What he means is that the new Democratic leaders, dominated by true-blue liberals like Pelosi, won't really control the House: To get anything done, they'll need to consult with more moderate Democrats like Tanner and the Blue Dogs. It's a matter of simple numbers. Come January, there will be 232 Democrats in the House, and 44 of them will be Blue Dogs (maybe more, since a few other Democrats are said to be hoping to join). Take the Blue Dogs away, and Democrats are well short of the 218 votes needed for a majority.
That simple fact has meant that the Blue Dogs are receiving lots of attention these days, more than at any time since their founding, back in 1995. After the Democrats' cataclysmic defeat in 1994, a group of moderates--the founders included then-representatives Charlie Stenholm of Texas and Billy Tauzin of Louisiana--got together to separate themselves from the old-style, tax-and-spend, interest-group liberals who had led the party to defeat. They called themselves Blue Dogs because--well, there's some disagreement about that. Their website explains, "Taken from the South's longtime description of a party loyalist as one who would vote for a yellow dog if it were on the ballot as a Democrat, the 'Blue Dog' moniker was taken by members of the coalition because their moderate-to-conservative views had been 'choked blue' by their party in the years leading up to the 1994 election." A more pedestrian explanation is that, early on, the group occasionally met in Tauzin's office, which featured an eye-catching painting by Louisiana artist George Rodrigue, whose trademark is a quizzical-looking blue dog. One way or another, a name was born.
Now, the Blue Dogs--veteran members like Tanner and fellow Tennessean Jim Cooper, as well as newcomers like former Redskins quarterback Heath Shuler and Brad Ellsworth--are trying to distance themselves from the old-style, tax-and-spend, interest-group liberals who have led their party to victory. And also, by the way, from the big-spending Republicans who led their party to defeat. Although they are generally a little more socially conservative than other Democrats, and a little more cautious about pulling out of Iraq, to hear the Blue Dogs tell it, their big issue, from now through 2008, will be fiscal responsibility.
"Where the Republicans made their fatal mistake was allowing the pay-go rules to lapse," says Tanner. "They are not an end in themselves, but they do force choices. Once you let them go, it becomes 'I scratch your back and you scratch mine.'" Tanner is referring to the doctrine that any new tax cuts or spending must be offset by similar cuts in spending. It's a doctrine Republicans in the House used to believe in--and to which many hope to return. Tanner says he'll stress the issue of financial accountability in the executive branch, too.
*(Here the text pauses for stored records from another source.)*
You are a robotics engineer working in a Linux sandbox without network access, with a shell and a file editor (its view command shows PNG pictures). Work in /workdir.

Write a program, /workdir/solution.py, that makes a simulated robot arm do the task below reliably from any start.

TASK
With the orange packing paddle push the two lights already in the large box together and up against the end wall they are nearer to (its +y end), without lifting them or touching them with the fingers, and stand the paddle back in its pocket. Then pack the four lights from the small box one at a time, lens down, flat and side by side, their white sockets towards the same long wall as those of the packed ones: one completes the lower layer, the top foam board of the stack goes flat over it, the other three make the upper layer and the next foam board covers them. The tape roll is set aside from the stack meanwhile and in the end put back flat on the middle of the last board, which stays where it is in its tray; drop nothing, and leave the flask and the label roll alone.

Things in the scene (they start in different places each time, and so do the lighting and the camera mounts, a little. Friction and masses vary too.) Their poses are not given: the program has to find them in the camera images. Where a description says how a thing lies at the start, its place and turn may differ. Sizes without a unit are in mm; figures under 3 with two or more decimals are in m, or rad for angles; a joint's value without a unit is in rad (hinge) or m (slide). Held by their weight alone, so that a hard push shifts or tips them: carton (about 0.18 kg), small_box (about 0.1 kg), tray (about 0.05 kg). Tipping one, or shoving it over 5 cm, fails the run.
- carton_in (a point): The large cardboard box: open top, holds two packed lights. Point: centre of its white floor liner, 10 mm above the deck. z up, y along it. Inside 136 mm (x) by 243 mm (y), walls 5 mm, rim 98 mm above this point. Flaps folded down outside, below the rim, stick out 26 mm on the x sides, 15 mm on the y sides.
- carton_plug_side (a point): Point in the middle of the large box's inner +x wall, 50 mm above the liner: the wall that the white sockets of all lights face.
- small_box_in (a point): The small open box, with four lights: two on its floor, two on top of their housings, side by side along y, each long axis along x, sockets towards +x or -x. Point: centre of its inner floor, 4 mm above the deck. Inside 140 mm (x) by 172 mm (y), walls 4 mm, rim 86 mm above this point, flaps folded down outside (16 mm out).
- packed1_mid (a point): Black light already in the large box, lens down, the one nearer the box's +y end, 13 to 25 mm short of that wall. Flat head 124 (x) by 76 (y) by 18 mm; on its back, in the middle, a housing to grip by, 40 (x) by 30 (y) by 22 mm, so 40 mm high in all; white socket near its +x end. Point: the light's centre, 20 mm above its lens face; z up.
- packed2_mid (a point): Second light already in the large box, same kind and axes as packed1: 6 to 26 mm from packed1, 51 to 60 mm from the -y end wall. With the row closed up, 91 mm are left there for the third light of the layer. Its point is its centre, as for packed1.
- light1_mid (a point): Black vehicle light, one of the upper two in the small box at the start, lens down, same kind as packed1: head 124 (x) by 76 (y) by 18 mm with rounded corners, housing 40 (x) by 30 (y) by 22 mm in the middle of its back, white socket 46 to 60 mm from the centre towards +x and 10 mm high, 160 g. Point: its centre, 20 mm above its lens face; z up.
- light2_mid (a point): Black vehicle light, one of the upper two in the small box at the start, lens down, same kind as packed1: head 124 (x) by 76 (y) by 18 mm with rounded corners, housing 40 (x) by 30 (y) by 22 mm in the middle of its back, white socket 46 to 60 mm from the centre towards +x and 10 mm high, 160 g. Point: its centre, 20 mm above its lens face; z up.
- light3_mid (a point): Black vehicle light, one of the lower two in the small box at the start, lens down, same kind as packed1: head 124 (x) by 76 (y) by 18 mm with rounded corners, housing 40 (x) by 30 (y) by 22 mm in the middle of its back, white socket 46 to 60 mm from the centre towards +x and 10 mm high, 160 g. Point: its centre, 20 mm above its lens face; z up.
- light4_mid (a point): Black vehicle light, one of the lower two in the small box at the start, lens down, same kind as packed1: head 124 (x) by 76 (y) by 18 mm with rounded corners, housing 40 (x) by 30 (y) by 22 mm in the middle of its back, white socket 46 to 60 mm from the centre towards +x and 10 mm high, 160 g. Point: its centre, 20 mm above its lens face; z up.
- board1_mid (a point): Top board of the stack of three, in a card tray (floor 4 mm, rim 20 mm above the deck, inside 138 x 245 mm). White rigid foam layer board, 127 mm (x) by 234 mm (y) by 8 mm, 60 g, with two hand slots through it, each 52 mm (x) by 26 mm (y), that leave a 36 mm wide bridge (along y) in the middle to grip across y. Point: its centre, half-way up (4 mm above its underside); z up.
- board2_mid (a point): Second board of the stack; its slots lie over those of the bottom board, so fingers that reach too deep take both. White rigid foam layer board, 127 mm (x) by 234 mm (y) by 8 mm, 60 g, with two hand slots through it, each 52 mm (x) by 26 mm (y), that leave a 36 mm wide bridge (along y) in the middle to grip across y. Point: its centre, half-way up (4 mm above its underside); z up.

A number of federal agencies have, to put it kindly, fallen down on that job, and Tanner says he'll push for more auditing. "If you can't tell us what happened to the money we took away from taxpayers involuntarily, then you don't get it next year," he says.
It sounds good, but Republicans are ...
Source: HighBeam Research, Blue Dogs bark: the role of moderate dems in a Pelosi House.(POLITICS...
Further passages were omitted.